O fato da troca de socos ser consentida torna esse ato legítimo?
O senso comum gera um comportamento coletivo que faz com que as pessoas se unam como uma forma de dizer que estão escolhendo liberar a agressividade porque o colega também escolheu. É uma forma de ser aceito pela tribo. Trata-se da liberdade de fazer uma escolha movido pela necessidade de estar inserido em um grupo de amigos ou colegas. Eu me submeto a levar pancadas porque preciso fazer parte desse grupo. Então, é preciso entender quem está fazendo parte disso. São pessoas com a capacidade de fazer uma escolha adequada? Um adulto que saiba como liberar seus demônios pela oratória, com atitudes mais adequadas, vai fazer parte desse grupo? Seria bom olhar para isso depois de acontecer. Há pouca liberdade de escolha com consciência. A consciência que leva à reflexão, que por sua vez leva a arcar com o ônus e bônus dos atos, está muito prejudicada. Pensar o que faço, o que quero do mundo, por onde estou caminhando. A pessoa não pode negar o seu "eu" interior, deixando de se conhecer. Isso é o que fará ela ir até onde não gostaria de ir sem refletir sobre. Havendo reflexão, ela pensará duas vezes antes de recorrer à violência.
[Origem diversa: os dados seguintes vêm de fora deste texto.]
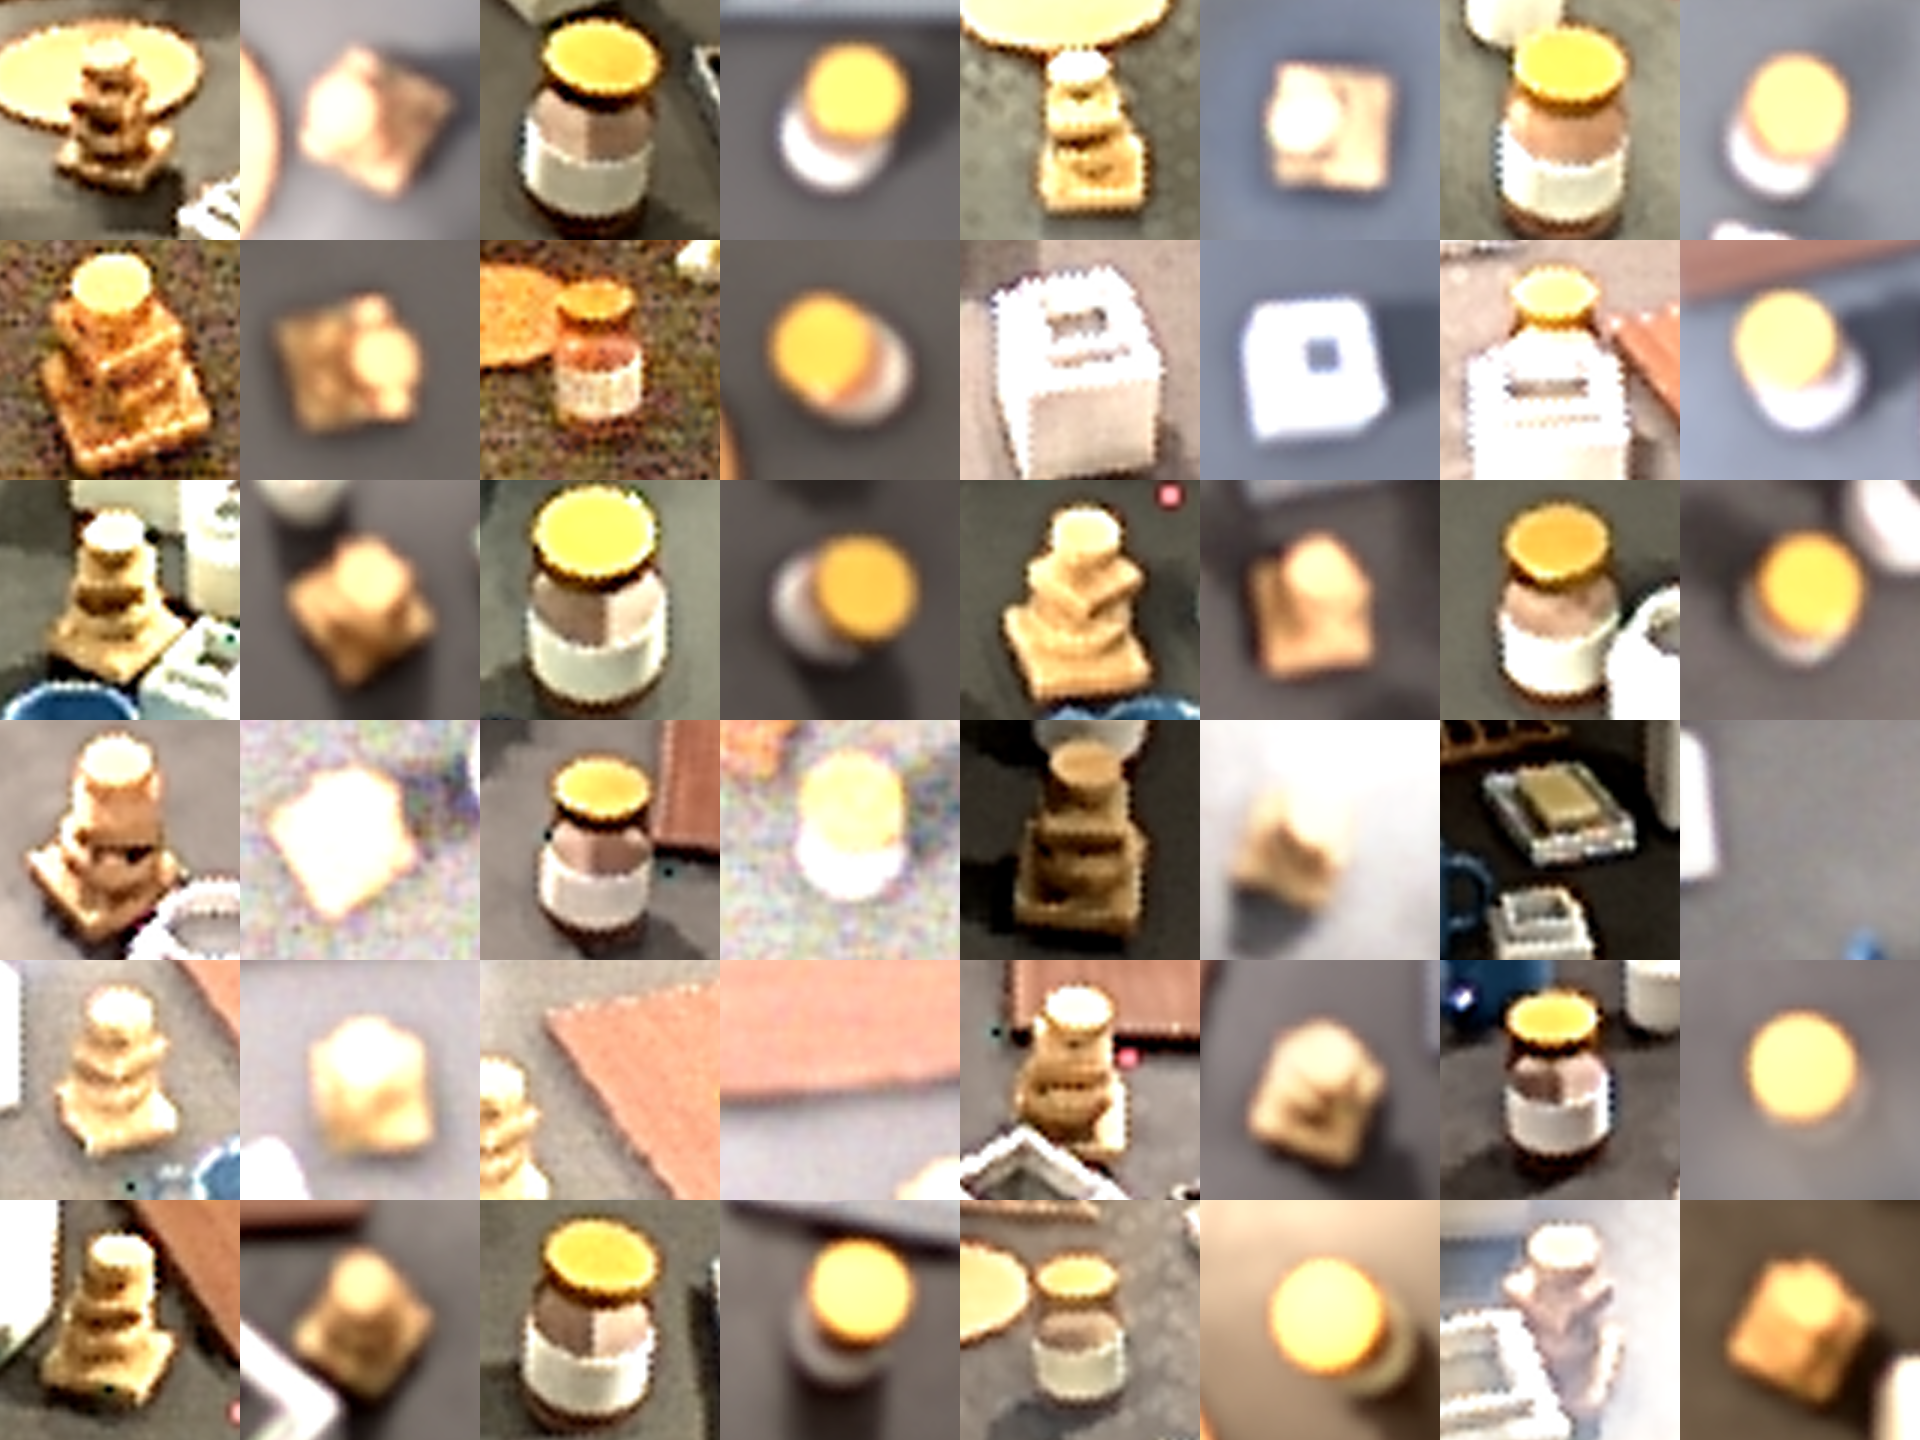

É justificável que se organize um evento com o propósito do Dia do Soco?
A violência pode ser justificada, mas nunca legitimada. Trata-se de um ato que pode machucar, denegrir, traumatizar. Eu não acredito que as pessoas sejam violentas por natureza. Minha linha de pensamento é a de que a violência está ligada ao social e à falta da possibilidade de falar e agir de outra forma. Se eu conseguisse dizer o que preciso e fazer o que preciso fazer de outra forma, não recorreria à violência. Se eu tenho raivas e preconceitos, deveria trabalhar a forma de pensar, que está distorcida. A sociedade e a própria mídia me faz pensar de forma distorcida, até o ponto em que eu vou agredir o outro por não saber lidar com isso.
O que a senhora diria para um jovem que dissesse estar interessado em participar do Dia do Soco?
Eu perguntaria o que o faz pensar que ele gostaria de participar disso, quais as motivações. Faria com que ele começasse a refletir sobre isso. E se a resposta fosse a raiva, perguntaria se não há outra forma de resolver sem ser na pancada, que fará com que ele sofra o ônus também. Existe uma complexidade na liberdade de agir que não está sendo levada em conta.